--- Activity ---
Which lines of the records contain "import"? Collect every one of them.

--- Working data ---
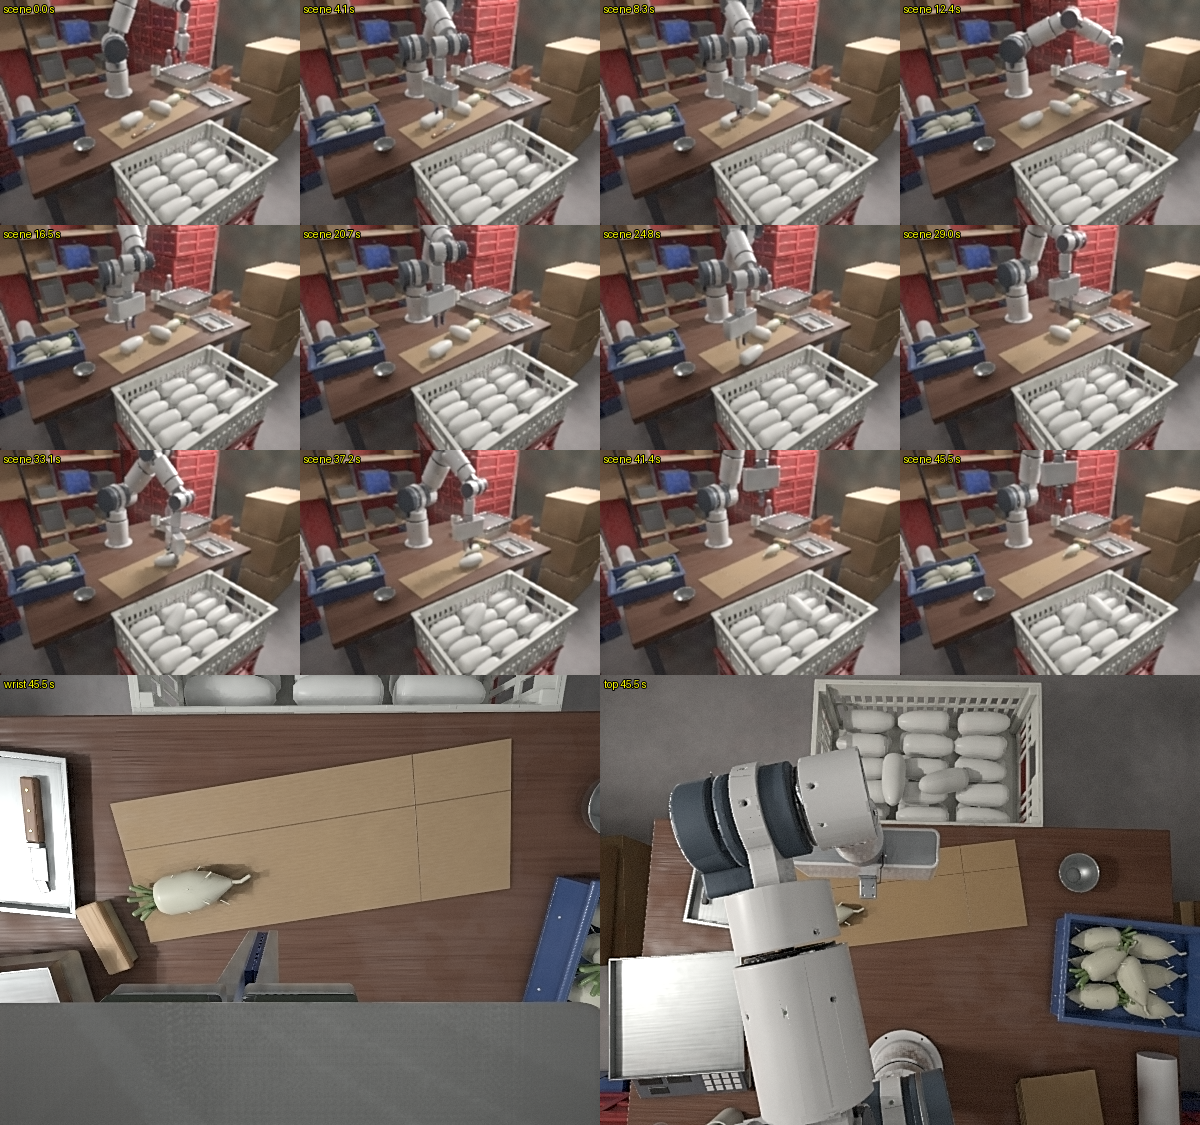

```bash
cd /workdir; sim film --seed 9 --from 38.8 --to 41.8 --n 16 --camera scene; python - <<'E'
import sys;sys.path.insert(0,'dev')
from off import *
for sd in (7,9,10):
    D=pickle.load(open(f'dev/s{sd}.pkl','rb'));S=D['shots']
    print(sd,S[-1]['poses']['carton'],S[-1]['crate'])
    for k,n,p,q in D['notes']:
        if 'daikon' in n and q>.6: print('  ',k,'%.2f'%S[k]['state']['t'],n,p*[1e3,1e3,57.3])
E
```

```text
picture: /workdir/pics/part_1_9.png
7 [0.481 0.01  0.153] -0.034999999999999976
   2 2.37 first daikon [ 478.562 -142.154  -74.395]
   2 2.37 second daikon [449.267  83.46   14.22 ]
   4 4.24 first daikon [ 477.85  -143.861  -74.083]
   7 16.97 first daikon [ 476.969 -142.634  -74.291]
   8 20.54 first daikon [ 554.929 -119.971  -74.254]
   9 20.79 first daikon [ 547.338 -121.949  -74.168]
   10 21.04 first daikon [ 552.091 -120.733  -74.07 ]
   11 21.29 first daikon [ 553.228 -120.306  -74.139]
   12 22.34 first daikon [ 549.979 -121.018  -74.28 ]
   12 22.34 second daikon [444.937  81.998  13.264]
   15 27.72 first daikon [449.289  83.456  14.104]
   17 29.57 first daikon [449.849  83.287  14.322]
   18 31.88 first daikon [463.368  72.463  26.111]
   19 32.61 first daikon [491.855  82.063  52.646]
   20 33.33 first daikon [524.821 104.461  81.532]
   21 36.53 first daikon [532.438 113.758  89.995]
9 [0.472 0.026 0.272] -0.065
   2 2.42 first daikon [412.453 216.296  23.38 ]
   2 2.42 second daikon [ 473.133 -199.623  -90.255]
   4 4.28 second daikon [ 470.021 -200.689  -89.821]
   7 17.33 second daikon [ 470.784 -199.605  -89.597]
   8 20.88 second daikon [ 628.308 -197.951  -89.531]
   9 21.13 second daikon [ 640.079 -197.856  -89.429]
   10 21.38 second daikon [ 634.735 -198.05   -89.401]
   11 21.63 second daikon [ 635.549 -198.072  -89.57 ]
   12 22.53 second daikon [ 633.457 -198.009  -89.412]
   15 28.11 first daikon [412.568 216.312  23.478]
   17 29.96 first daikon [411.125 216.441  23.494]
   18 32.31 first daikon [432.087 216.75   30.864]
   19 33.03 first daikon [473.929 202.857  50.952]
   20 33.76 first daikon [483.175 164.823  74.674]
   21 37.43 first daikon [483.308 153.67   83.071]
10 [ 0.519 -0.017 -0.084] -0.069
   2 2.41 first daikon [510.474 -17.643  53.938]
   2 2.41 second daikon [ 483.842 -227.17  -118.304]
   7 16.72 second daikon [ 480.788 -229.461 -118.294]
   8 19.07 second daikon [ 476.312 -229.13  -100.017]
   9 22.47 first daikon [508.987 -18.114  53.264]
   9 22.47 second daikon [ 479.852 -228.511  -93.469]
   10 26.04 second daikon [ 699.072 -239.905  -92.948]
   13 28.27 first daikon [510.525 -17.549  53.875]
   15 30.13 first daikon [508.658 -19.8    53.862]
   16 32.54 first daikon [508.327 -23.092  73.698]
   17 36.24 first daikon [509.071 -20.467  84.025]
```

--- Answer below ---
import sys;sys.path.insert(0,'dev')
from off import *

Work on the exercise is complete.